楊雲感覺自己的身體恢複了許多,他想要盡快離開這裏,盡快回部隊去,要是被越軍發現可就慘了。叢林無路可走,更無人煙可尋,他決定順河邊公路走回去。河的上遊就是國界線。

楊雲找了根樹枝做拐杖,上了河邊公路。

走了百米遠,楊雲突然發現公路上有人影,人影越來越近,斜背著槍,原來是越軍巡邏隊。越軍同時發現了他,嘰裏呱啦衝上來,大叫:“哈幾嗟(什麼人),哈幾作啦(幹什麼的)?”楊雲驚慌失措,棄了樹枝,隻身逃進叢林,向叢林深處亡命狂奔。越軍追上來,一邊放槍一邊追進叢林。

楊雲一路狂跑,顧不了叢林裏的荊藤纏繞和樹枝碰撞,他強忍劇痛不知跑了多久,當槍聲漸漸稀落最後消失後,他才停下來靠在一棵樹幹上大口喘氣,汗水和血水濕透了一身。他全身傷痕累累,軍服破爛不堪,渾身刺痛極了。

楊雲喘息停當,發現自己犯了一個致命的錯誤,逃命時沒有順著山脊跑,現在逃進了叢林深處的深溝峽穀,四下沒有了出去的路。四周古樹參天,荊棘遍布,地上全是腐爛的枯枝敗葉,叢林陰氣襲人。

嘩嘩的河水聲沒有了,公路沒有了,楊雲辨不清方向,他迷路了。

不能在這裏等死,一定要想法走出去!楊雲一邊想一邊望了望幽深的密林,找了一根粗樹枝當砍刀,摔打荊棘灌木開路,摸索著向山坡走去。

天快黑的時候,他發現自己回到了原來的地方,他心中頓時籠罩著一片恐慌。

“這該死的叢林!”楊雲在心中罵了一聲,卻又無可奈何。一天的逃命,加上傷口的刺痛,令他疲憊不堪,他躺在腐葉上,大口喘氣。

救命的黑熊

第二天天亮後,楊雲發現全身的傷口紅腫發炎,雙腳爬滿了旱螞蟥,正在吞食自己的血液。楊雲驚恐不已,用手使勁拍打腳麵,旱螞蟥一根根脫落。他又撕下破軍服,使勁包紮傷口。
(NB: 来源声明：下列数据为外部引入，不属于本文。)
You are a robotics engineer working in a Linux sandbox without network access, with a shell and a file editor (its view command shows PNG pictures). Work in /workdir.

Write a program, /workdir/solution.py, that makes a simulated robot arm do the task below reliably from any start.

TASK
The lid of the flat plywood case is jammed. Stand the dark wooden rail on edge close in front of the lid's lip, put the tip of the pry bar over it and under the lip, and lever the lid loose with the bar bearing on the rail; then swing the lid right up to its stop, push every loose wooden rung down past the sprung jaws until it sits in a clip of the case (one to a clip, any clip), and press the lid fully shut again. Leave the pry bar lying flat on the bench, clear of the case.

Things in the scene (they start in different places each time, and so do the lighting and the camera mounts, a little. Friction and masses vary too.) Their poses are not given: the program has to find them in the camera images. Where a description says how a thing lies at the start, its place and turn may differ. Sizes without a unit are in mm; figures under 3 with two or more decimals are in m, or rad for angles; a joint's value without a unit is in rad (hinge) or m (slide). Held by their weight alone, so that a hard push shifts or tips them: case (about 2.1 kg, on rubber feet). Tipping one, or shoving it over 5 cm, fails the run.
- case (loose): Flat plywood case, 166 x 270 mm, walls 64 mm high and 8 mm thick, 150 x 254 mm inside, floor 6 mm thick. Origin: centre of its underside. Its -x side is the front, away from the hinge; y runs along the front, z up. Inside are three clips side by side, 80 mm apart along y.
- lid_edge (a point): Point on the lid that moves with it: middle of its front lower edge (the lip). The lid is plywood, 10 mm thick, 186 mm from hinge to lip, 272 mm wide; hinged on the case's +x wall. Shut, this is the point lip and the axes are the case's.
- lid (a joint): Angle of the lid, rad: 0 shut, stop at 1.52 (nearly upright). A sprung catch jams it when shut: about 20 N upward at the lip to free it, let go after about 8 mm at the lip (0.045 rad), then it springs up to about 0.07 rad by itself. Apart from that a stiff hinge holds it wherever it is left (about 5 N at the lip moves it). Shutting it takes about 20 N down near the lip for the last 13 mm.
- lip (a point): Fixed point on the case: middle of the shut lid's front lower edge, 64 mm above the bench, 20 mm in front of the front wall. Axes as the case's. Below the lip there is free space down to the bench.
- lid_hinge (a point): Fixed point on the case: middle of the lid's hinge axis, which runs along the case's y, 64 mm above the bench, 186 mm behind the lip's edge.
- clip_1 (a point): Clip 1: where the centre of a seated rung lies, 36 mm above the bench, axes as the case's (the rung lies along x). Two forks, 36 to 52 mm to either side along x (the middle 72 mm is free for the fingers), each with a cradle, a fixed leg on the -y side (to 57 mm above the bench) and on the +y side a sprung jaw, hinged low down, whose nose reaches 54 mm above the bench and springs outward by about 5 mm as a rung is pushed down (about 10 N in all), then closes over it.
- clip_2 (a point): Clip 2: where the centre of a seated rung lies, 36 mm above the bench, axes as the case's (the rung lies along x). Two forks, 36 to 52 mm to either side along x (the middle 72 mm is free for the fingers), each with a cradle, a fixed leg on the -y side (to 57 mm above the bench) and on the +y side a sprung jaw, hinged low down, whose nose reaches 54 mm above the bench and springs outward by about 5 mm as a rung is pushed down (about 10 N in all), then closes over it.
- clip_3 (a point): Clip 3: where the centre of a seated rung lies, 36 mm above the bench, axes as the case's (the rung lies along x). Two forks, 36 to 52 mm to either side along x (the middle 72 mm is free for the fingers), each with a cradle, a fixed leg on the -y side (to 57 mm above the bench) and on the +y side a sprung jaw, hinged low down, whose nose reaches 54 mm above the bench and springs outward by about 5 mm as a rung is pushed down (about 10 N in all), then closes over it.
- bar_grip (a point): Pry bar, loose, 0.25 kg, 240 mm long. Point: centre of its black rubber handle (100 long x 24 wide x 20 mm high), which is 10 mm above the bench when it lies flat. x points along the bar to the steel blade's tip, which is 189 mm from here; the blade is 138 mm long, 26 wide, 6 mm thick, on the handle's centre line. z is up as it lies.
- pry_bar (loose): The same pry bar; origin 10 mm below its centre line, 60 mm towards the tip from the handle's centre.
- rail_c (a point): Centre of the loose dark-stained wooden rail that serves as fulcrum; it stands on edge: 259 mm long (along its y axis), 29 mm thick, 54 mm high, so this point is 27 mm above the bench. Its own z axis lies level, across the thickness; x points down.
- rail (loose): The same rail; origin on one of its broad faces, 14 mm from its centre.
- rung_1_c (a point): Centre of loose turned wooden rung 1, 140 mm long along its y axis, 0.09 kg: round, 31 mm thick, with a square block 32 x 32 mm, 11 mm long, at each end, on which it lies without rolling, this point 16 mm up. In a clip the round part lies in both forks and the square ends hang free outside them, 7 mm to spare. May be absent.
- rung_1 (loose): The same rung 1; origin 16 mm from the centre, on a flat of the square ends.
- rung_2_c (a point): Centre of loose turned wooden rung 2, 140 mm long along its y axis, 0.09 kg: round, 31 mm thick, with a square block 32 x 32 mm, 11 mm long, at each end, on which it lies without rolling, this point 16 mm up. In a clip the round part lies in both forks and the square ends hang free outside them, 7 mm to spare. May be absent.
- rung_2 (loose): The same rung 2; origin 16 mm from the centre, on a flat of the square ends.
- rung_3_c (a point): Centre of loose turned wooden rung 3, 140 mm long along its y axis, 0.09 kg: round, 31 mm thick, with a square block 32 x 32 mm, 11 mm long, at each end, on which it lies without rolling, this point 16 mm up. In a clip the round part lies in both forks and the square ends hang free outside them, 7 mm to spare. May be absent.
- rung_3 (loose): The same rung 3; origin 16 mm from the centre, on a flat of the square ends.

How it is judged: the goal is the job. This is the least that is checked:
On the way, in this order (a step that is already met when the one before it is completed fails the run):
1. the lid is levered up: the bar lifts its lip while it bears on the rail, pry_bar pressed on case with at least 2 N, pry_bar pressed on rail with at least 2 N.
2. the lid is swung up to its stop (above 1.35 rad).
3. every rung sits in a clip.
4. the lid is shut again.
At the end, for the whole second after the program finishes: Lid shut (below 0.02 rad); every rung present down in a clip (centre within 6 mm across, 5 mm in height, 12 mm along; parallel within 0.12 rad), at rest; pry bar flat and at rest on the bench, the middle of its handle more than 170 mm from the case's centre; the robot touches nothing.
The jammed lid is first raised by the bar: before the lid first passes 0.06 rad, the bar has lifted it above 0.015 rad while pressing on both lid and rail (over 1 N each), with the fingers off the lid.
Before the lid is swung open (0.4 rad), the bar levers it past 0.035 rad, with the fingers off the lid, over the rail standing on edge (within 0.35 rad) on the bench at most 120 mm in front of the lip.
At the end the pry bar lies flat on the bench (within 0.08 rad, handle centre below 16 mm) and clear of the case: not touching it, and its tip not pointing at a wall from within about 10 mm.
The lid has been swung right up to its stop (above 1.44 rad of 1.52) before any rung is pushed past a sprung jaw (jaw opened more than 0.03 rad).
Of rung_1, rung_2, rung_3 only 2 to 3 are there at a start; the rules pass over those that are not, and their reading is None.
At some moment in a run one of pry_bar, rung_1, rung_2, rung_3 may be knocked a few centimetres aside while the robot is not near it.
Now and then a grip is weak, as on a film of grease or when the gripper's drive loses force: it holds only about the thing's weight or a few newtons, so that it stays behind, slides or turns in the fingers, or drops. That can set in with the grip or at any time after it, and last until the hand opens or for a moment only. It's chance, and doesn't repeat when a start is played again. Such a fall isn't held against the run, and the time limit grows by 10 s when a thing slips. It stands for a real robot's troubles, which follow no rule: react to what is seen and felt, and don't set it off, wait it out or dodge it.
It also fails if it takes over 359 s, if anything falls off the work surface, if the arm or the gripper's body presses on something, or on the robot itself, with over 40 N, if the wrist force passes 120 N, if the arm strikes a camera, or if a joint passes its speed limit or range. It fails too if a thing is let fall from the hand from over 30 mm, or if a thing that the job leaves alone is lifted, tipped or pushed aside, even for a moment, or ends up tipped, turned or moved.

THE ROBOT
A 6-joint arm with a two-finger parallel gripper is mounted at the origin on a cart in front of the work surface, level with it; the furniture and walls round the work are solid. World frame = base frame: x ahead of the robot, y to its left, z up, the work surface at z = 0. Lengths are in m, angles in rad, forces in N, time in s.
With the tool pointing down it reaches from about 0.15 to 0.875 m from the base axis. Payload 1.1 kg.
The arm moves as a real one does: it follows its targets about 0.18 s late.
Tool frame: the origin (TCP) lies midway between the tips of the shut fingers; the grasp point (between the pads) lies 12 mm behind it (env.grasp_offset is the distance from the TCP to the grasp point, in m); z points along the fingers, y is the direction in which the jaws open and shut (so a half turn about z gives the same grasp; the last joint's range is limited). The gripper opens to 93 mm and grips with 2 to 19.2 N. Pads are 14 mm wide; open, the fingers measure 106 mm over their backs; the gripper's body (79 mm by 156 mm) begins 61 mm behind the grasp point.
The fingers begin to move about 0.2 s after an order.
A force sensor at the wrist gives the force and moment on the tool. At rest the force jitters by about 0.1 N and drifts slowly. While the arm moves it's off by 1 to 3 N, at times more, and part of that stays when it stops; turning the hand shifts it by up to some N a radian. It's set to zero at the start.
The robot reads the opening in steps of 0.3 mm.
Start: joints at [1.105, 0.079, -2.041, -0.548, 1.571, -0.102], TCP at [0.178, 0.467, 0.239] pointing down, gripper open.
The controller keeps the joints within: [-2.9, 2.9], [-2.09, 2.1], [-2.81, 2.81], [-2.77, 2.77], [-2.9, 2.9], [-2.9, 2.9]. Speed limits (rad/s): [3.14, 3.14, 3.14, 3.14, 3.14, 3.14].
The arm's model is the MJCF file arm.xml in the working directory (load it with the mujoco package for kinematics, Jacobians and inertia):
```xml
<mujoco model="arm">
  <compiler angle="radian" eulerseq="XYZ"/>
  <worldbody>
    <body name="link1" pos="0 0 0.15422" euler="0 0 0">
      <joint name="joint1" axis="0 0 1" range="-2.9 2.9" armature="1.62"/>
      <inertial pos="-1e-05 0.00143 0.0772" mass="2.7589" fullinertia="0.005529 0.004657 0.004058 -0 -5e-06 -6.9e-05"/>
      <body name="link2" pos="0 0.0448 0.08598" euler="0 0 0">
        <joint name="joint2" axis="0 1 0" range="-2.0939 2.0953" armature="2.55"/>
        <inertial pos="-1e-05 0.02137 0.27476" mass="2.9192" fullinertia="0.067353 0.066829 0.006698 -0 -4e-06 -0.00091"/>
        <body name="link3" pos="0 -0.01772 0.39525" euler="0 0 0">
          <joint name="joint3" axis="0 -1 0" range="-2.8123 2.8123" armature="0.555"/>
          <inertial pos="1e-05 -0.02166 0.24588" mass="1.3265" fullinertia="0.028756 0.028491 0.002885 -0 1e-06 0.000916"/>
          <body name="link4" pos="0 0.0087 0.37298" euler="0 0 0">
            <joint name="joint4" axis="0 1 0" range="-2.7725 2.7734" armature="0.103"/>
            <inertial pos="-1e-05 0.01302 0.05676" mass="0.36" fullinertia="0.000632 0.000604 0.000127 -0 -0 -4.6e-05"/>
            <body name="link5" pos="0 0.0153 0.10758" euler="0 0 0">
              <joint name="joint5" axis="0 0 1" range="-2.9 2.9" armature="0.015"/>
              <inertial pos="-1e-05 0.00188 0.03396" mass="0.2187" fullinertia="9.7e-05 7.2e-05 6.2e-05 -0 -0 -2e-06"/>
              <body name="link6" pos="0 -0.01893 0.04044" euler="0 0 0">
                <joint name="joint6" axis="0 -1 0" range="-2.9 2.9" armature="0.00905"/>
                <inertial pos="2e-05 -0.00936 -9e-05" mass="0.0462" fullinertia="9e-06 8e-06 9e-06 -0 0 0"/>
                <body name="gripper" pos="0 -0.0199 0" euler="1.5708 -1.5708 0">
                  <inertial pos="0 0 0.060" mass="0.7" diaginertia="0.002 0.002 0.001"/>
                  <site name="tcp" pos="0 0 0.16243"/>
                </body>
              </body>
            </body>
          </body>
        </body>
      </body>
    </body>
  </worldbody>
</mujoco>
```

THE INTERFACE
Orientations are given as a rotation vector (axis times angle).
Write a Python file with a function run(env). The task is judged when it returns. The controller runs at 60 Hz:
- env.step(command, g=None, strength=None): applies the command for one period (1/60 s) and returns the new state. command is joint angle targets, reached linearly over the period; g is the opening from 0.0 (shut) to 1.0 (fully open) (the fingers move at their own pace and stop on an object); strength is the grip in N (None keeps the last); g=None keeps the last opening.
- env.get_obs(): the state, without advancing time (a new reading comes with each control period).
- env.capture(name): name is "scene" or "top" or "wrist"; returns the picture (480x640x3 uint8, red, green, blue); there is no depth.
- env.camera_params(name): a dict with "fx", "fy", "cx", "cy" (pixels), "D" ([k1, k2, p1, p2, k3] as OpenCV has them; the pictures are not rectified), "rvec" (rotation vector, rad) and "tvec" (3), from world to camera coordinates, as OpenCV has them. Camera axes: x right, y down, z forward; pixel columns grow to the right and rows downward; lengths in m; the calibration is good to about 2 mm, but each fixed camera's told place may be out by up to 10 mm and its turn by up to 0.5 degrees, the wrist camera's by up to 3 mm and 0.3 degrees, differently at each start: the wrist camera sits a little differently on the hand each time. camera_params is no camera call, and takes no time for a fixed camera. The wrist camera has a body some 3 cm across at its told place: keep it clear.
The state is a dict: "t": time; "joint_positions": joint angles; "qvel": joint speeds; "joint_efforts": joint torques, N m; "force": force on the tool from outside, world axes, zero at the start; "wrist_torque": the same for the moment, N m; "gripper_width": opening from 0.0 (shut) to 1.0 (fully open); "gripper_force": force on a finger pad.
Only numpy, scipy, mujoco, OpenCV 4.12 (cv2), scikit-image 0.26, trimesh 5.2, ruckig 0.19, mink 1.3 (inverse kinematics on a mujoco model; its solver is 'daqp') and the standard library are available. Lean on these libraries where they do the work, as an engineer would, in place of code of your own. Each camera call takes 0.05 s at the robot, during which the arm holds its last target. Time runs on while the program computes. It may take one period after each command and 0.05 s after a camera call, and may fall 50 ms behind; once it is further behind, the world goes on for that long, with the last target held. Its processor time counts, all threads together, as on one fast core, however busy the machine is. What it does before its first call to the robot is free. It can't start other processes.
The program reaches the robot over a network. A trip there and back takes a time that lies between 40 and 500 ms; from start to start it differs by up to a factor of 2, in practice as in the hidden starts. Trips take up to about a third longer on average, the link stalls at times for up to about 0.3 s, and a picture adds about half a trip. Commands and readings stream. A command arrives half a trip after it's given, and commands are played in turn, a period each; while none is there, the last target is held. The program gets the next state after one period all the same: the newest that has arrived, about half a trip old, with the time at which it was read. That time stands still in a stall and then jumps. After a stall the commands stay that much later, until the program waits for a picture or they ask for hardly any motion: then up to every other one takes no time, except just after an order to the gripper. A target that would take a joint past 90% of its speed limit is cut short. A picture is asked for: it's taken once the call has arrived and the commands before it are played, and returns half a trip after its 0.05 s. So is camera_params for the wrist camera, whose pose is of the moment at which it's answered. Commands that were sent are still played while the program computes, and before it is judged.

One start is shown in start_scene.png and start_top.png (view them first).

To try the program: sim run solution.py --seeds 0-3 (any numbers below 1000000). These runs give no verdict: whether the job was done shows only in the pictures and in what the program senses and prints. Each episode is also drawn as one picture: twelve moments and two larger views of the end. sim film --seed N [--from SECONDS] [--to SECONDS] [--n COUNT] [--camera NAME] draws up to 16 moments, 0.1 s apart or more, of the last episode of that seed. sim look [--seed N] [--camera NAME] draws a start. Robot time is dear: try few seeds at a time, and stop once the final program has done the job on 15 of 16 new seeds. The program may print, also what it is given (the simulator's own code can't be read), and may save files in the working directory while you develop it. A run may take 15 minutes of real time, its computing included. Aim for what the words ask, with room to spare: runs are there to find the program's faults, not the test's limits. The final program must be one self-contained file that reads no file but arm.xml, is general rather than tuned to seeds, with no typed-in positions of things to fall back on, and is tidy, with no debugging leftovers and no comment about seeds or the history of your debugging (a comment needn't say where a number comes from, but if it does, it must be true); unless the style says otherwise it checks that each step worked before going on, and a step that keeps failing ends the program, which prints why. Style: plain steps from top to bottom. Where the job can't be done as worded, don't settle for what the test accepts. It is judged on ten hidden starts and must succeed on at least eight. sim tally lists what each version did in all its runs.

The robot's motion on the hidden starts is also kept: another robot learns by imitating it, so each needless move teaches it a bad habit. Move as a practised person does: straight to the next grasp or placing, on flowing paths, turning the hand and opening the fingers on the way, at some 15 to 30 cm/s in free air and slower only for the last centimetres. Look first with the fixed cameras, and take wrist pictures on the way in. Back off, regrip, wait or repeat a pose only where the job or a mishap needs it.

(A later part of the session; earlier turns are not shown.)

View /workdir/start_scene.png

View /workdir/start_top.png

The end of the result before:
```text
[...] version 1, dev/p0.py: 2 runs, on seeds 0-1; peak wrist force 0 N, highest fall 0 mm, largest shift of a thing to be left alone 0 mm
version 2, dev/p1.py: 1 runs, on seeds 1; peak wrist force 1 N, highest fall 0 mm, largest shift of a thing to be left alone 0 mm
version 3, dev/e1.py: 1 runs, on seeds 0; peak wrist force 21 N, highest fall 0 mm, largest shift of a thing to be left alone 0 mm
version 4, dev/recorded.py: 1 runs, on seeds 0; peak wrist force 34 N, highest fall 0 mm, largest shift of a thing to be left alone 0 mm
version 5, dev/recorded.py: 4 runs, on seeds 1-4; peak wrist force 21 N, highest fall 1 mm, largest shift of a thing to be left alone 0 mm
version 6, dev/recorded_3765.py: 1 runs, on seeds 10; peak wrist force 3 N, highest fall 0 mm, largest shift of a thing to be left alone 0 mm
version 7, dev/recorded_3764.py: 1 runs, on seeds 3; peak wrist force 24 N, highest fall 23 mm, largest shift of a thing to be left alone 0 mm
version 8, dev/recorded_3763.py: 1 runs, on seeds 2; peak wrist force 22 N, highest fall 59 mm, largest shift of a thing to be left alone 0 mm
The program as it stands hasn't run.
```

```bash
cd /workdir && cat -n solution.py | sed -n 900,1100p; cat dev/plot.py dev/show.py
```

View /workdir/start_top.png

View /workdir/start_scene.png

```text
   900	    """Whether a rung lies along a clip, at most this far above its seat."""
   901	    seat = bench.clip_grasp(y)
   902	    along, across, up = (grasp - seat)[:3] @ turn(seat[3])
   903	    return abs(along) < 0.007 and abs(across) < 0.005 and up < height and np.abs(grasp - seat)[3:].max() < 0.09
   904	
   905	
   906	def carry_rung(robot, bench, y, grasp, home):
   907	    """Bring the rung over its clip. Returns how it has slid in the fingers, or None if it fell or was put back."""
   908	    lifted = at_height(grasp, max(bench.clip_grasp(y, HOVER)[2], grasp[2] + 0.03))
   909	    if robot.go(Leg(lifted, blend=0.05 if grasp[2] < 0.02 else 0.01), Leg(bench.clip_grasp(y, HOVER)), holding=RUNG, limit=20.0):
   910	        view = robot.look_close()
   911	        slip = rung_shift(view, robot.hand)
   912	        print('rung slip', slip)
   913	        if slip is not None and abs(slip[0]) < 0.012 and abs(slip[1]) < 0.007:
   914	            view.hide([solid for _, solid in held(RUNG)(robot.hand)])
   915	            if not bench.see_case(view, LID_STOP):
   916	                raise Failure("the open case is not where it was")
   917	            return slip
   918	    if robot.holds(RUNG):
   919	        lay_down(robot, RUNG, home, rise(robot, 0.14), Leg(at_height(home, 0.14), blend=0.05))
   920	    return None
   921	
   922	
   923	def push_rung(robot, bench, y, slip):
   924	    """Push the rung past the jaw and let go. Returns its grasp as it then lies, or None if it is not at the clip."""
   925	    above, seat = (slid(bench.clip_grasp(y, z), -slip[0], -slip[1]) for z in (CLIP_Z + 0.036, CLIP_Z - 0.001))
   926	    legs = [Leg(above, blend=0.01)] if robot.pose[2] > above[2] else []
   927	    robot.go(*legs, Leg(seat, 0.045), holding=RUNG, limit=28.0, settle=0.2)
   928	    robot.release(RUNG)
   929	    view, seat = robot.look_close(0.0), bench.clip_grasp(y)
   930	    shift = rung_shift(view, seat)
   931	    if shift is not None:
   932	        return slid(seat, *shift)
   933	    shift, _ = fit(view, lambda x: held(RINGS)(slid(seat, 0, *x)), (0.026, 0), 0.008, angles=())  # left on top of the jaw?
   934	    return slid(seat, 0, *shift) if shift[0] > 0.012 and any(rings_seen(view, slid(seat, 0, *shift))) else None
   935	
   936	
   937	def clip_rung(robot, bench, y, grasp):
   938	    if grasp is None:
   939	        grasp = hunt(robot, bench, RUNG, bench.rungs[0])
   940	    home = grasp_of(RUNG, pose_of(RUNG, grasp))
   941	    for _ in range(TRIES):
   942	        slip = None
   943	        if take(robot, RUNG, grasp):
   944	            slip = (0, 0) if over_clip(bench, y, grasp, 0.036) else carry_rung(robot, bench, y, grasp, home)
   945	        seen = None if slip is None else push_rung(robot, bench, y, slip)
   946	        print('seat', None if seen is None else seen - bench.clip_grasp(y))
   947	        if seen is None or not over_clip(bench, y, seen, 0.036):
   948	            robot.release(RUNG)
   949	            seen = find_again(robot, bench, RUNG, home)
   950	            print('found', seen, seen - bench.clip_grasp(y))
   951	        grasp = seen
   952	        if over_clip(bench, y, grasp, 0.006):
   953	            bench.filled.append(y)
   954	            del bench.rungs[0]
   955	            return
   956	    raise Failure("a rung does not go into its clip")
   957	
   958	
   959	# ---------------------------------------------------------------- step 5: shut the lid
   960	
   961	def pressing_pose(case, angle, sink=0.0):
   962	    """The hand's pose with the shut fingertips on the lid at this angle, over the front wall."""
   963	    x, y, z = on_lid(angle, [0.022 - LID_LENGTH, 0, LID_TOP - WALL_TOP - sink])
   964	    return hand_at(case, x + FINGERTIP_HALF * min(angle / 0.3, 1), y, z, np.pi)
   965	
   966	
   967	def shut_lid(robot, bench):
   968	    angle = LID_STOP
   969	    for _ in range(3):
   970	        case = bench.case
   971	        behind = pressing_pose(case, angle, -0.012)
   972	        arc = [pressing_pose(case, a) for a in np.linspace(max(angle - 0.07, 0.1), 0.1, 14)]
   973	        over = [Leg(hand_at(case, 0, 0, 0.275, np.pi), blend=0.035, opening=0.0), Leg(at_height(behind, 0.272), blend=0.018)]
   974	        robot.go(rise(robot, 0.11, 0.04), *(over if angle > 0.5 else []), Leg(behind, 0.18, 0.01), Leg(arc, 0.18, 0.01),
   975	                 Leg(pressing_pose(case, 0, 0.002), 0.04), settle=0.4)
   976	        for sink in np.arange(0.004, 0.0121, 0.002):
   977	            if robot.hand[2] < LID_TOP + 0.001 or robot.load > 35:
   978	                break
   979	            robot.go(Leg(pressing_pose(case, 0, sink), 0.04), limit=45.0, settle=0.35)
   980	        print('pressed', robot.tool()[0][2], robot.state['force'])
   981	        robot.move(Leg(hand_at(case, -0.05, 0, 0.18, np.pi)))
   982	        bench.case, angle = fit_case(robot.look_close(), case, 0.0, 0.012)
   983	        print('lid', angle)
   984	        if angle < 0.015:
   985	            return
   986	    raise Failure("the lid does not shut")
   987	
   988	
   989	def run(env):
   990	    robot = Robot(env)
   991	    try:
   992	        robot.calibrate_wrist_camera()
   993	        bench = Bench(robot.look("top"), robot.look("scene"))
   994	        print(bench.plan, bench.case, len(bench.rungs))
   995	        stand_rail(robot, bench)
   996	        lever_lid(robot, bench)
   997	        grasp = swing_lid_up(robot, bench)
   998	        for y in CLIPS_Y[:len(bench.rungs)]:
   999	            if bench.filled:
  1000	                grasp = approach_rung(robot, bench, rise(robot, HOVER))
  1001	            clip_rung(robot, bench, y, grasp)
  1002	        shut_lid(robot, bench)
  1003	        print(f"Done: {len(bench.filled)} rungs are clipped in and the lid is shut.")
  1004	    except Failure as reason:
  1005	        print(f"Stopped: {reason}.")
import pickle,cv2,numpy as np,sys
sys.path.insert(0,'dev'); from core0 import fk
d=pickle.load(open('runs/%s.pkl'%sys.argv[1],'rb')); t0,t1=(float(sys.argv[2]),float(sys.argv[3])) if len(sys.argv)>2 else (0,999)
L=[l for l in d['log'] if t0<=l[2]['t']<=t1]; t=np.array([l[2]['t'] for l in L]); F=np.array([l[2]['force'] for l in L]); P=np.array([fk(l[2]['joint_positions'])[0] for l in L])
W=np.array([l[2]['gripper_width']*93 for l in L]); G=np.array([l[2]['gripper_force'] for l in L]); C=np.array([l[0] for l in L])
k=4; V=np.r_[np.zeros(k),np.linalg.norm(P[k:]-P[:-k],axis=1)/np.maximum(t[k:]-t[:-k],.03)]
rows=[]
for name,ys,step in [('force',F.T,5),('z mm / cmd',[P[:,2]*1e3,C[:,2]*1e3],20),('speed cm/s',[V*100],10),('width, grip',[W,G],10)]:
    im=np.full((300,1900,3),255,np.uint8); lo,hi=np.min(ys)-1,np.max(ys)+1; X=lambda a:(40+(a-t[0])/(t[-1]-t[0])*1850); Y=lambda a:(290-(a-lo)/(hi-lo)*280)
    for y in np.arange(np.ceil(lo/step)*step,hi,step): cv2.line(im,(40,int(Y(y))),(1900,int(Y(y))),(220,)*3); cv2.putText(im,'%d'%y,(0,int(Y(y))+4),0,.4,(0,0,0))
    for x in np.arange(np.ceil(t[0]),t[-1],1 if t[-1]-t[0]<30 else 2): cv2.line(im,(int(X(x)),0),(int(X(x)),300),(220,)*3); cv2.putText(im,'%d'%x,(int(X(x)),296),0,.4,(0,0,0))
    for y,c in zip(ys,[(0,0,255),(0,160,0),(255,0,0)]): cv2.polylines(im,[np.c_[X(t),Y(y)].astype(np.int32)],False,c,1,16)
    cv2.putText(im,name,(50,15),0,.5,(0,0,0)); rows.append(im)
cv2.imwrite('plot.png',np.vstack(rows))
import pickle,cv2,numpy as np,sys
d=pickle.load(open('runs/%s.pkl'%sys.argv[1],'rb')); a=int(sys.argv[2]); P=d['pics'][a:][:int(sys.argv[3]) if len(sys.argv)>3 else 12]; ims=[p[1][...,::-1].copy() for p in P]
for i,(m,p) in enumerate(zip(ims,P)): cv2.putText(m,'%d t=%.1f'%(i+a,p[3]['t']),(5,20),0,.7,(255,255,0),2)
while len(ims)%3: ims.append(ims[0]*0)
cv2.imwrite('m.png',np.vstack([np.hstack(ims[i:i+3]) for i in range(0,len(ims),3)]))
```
楊雲饑腸轆轆,摘了些荔枝充饑,又找到一片野竹子掰斷一根捅穿竹節,吮吸竹節水。

太陽出來後,楊雲再次啟程尋找回家的路。他決定利用在部隊學來的知識,沿著山梁行走。山梁樹林稀疏,總會看見山下成片的竹林,有竹林就有人家,有人家就有道路。

楊雲氣喘籲籲爬上山梁,再從山梁走向另一座山梁,在高大的木棉樹上他四下張望著竹林和人家。渴了,他就喝點竹節水,餓了,他啃一點木瓜、荔枝等野果。兩天後他仍沒找到一片竹林或者一個人家。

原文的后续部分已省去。